Porém, esses rituais não o salvam da condenação / do Inferno, porque enganou e


roubou o povo através da sua profissão (v. 326 e 327) e durante muitos anos, foi
desonesto e porque a sua devoção religiosa era falsa, já que, na realidade, ele não
confessava todos os seus pecados, uma vez que não esperava morrer (v. 324 e
325).

– O Anjo acusa o Sapateiro de vir carregado (v. 347) e não há espaço na sua barca
para tal carga. Há um jogo de palavras entre “coser” e “cozer” (palavras homófonas)
que está subentendido na resposta do Anjo. O Sapateiro pergunta-lhe se vai exercer a
sua profissão no Inferno (coser sapatos no Inferno – v. 360 e 361), mas o Anjo
responde-lhe que é ele próprio que vai cozer no fogo infernal (ser cozinhado) –
“Escrito estás no caderno das ementas infernais” (v.362 e 363).

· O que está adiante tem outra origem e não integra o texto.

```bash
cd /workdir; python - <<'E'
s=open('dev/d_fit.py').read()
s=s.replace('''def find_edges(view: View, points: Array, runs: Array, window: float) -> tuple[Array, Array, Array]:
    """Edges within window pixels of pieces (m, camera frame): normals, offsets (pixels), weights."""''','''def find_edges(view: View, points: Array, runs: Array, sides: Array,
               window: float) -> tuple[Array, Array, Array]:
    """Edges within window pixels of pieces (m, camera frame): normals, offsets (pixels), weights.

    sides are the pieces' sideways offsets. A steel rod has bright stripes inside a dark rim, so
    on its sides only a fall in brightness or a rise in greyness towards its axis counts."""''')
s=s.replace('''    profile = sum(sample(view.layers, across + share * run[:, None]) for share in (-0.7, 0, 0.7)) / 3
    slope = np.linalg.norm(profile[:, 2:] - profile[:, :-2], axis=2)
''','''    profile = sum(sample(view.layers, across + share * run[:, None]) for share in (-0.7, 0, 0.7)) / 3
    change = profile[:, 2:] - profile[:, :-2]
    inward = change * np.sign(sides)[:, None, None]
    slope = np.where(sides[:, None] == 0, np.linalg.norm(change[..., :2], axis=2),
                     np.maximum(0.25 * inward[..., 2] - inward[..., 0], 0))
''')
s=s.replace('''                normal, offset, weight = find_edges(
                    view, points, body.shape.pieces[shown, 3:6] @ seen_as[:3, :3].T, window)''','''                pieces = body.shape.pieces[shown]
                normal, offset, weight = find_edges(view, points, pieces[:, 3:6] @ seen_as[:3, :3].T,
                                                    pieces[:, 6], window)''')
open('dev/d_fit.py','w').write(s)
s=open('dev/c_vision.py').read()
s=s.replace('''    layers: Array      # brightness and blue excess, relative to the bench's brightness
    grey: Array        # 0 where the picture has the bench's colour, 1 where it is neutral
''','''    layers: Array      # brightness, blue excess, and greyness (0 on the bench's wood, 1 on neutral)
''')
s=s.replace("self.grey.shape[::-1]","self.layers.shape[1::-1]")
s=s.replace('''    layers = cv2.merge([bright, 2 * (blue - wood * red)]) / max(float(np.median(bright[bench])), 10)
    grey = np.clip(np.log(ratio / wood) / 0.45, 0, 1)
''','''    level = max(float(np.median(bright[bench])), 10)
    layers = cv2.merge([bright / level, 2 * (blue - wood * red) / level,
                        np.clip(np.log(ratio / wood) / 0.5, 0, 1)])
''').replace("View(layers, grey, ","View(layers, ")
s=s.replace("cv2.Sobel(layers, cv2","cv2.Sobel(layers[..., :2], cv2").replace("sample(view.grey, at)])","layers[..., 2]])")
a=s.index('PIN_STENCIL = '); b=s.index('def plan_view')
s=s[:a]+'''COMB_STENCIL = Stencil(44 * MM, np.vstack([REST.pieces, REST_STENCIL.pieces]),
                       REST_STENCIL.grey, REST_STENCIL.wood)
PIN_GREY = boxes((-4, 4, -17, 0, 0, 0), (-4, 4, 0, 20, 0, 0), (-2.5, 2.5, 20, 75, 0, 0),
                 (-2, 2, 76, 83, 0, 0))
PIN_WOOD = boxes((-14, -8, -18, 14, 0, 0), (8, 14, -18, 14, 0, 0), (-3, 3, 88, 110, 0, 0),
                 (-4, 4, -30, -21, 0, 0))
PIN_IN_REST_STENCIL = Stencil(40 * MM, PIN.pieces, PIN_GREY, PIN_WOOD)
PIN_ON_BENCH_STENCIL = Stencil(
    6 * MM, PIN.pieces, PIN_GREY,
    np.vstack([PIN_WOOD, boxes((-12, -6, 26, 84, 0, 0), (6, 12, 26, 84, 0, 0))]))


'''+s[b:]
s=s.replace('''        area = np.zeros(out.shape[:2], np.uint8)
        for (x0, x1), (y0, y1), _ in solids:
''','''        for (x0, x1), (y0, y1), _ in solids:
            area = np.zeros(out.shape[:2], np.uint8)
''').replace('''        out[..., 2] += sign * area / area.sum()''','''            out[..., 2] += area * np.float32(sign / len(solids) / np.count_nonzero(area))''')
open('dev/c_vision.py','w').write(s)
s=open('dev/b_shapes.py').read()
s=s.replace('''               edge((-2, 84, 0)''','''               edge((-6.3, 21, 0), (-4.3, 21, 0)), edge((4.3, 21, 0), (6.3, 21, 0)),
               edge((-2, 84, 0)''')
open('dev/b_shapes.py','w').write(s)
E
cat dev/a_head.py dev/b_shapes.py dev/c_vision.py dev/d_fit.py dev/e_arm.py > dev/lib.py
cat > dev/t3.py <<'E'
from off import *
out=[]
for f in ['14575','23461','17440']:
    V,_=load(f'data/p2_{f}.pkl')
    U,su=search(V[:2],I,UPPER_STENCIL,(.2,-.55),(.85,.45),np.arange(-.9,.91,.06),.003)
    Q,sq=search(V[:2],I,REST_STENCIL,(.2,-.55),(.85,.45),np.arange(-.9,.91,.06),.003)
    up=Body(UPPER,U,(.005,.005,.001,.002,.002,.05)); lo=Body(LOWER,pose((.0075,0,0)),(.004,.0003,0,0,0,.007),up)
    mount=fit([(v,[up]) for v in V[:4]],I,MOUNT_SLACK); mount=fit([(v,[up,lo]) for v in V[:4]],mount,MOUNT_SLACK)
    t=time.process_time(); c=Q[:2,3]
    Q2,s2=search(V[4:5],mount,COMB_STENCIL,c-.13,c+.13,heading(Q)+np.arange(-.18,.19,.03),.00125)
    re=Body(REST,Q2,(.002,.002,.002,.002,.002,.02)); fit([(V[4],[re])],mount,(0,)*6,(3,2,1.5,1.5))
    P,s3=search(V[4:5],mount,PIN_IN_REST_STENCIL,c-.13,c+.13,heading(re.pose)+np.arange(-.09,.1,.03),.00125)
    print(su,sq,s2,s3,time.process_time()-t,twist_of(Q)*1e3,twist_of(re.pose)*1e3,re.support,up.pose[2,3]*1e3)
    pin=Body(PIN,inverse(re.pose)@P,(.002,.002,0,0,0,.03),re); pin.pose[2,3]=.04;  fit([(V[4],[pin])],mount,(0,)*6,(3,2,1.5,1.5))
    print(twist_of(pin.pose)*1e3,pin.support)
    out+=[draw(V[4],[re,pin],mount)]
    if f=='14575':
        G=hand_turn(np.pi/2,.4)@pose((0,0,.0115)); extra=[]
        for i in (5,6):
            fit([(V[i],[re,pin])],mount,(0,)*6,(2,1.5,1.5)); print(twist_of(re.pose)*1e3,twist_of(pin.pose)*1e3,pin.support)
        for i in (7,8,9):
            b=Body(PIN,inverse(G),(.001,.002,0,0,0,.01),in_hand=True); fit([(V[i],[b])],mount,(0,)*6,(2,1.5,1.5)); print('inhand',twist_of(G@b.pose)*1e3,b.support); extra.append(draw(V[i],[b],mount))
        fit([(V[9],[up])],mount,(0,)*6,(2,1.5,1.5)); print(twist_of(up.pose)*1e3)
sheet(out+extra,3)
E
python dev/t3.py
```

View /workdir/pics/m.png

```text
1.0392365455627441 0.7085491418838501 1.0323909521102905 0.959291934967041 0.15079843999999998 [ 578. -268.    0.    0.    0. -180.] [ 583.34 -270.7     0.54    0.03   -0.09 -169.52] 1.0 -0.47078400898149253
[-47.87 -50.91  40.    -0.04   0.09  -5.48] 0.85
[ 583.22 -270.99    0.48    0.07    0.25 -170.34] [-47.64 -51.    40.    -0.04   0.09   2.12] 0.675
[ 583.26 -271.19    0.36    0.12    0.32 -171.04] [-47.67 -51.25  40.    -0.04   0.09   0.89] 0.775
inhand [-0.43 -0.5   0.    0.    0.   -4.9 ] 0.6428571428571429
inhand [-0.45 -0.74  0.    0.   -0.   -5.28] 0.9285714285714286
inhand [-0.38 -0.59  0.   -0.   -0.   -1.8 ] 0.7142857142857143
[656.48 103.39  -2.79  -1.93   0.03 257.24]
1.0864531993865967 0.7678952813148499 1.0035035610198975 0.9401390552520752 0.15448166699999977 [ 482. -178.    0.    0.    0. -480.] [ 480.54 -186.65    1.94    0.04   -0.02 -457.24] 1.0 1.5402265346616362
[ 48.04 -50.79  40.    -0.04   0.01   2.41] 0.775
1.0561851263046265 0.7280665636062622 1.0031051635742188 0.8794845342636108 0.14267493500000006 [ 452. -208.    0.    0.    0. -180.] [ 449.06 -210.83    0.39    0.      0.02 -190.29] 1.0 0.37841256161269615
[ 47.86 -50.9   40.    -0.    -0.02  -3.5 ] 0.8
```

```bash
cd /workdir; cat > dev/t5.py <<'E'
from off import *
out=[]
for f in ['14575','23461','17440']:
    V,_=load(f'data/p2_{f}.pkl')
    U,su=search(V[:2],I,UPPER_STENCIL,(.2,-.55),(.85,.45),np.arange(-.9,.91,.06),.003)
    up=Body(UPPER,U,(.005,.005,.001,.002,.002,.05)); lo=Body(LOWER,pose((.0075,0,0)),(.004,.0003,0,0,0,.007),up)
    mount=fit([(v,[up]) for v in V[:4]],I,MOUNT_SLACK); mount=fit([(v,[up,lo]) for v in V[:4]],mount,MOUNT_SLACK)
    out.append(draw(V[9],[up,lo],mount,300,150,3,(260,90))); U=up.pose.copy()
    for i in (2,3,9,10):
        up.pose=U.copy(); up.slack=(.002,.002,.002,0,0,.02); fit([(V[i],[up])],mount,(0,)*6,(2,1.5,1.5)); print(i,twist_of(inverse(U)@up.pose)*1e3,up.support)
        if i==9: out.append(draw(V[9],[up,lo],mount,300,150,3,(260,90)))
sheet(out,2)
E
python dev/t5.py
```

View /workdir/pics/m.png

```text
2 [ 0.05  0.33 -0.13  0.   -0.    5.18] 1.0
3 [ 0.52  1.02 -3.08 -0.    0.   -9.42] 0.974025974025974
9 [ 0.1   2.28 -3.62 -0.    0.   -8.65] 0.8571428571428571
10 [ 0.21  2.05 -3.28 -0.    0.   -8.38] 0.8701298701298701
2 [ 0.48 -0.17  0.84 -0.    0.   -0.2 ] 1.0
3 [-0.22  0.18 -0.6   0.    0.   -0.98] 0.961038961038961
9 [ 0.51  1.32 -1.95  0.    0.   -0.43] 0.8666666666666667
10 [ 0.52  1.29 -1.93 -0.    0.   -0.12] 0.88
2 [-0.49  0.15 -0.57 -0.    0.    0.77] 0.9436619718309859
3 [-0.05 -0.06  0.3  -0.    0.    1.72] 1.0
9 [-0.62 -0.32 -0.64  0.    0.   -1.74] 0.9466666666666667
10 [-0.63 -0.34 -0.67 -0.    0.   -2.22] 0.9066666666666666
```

– A lição de moral que Gil Vicente pretende transmitir com esta cena é a de que o
cumprimento dos preceitos/rituais religiosos só ajudará quem levar uma vida
verdadeiramente honesta, independentemente da sua profissão; só ajudará
alguém cujas ações estejam ligadas ao Bem e a quem cumprir os preceitos
religiosos de forma correta e com devoção.